Author: Garland E. Pendergraph, PhD, JD, MLS(ASCP)SMCM, HCLD(ABB) currently serves as laboratory director for Doctors Laboratory, Inc. at their Savannah, Brunswick, Kingsland, Georgia locations and as the corporate privacy officer. He is also the clinical laboratory director at Moody Air Force Base. He has served as chairman of the medical technology programs at East Carolina University, Greenville, NC and Western Carolina University, Cullowhee, NC. He is the author of various books, monographs, and scientific publications. Dr. Pendergraph received a PhD from the University of North Carolina, Chapel Hill and a JD from the Concord Law School, Kaplan University. He is a member of numerous professional organizations and is certified as a drug screen collection trainer by the Drug and Alcohol Testing Industry Association, MLScm and specialist in microbiology by the American Society of Clinical Pathology, and as a High Complexity Clinical Laboratory Director, by the American Board of Bioanalysts.
Reviewer: Barbara Cebulski, MS, MLS(ASCP)CM is a program director for MediaLab, Inc., responsible for the development of continuing education and competency assessment courses for laboratory professionals. Prior to 2007, Ms. Cebulski was an Inspection Specialist in the Laboratory Accreditation Program for the College of American Pathologists (CAP). During this time, she also presented on behalf of CAP at Inspector Training seminars and Point-of-Care Group conferences. In her career as a medical technologist, she has held management and supervisory positions. Barbara holds a Masters degree in Instructional Design and Technology from Georgia State University.

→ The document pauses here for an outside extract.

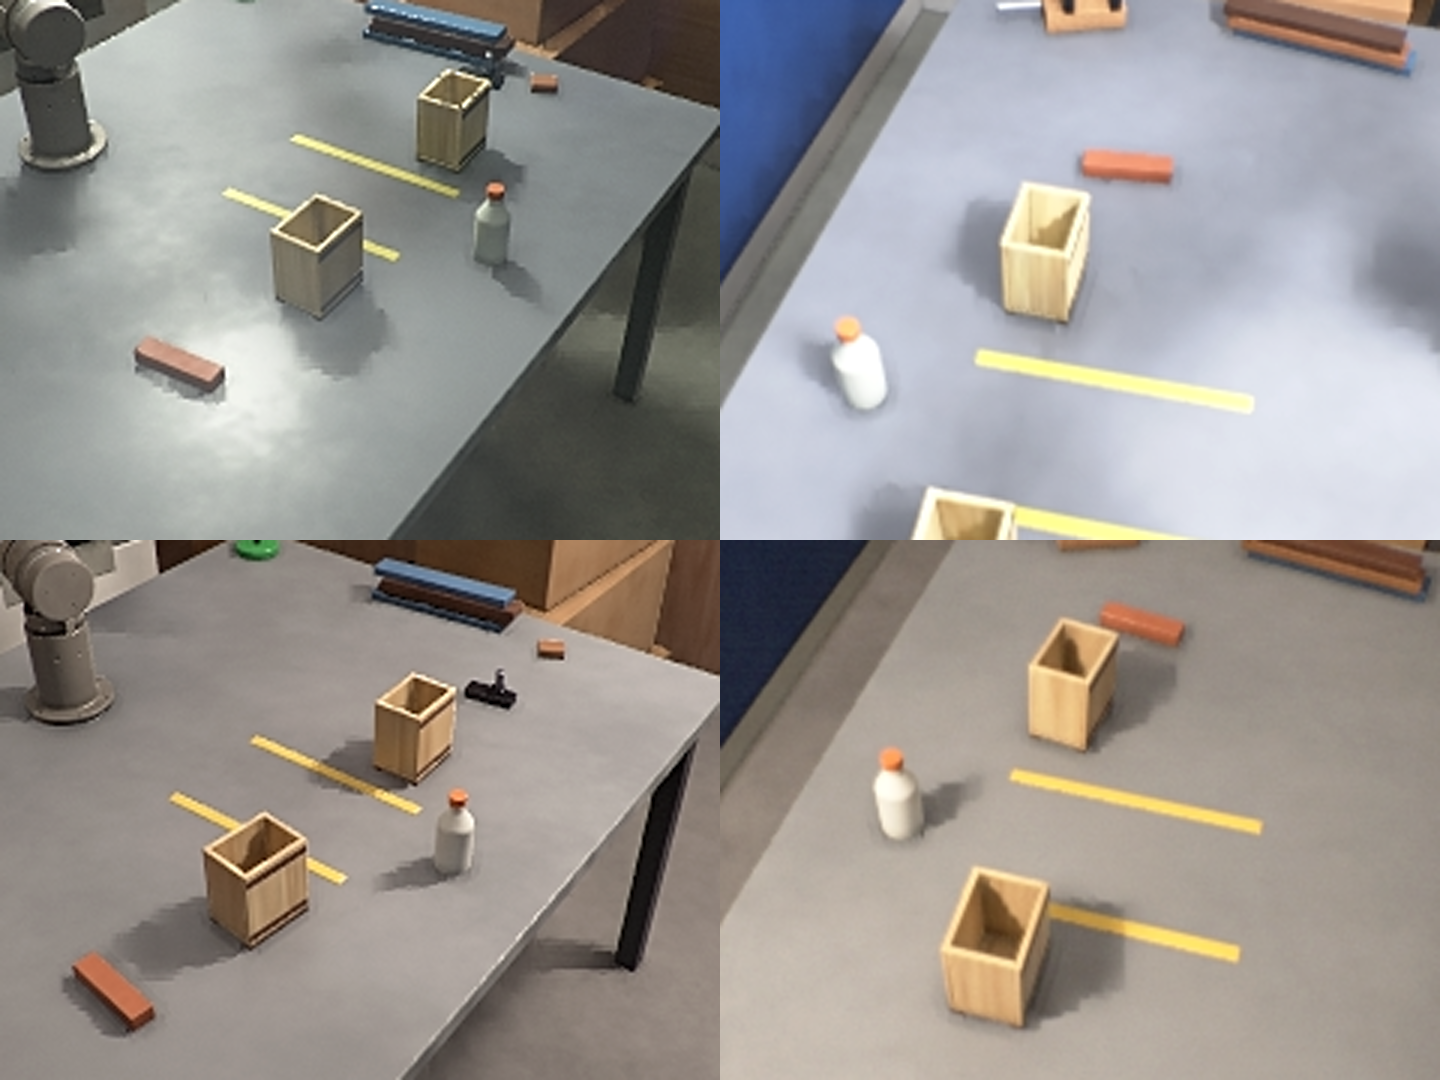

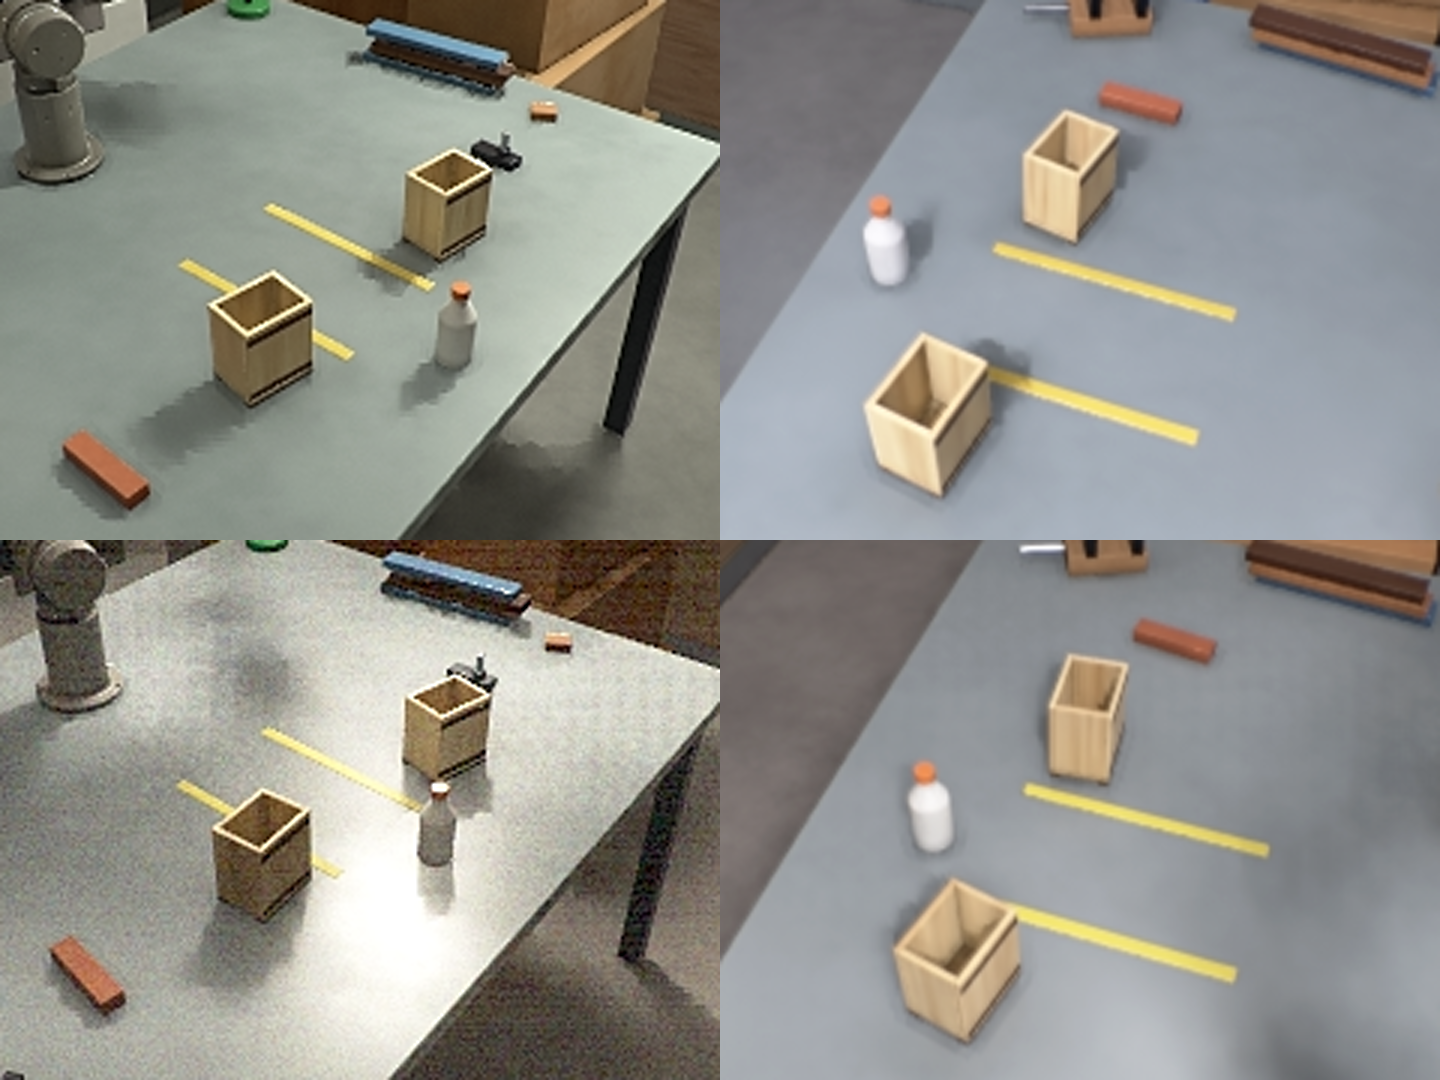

Course Information: This course provides important concepts in quality control that are useful to laboratory personnel who report patient results. Topics include: precision, accuracy, sensitivity, specificity, random and systematic errors, standard deviation, and interpretation of quality control results using Levey-Jennings charts, Westgard rules, cumulative summation limits, and Youdon plots.
This course was reviewed October 2012.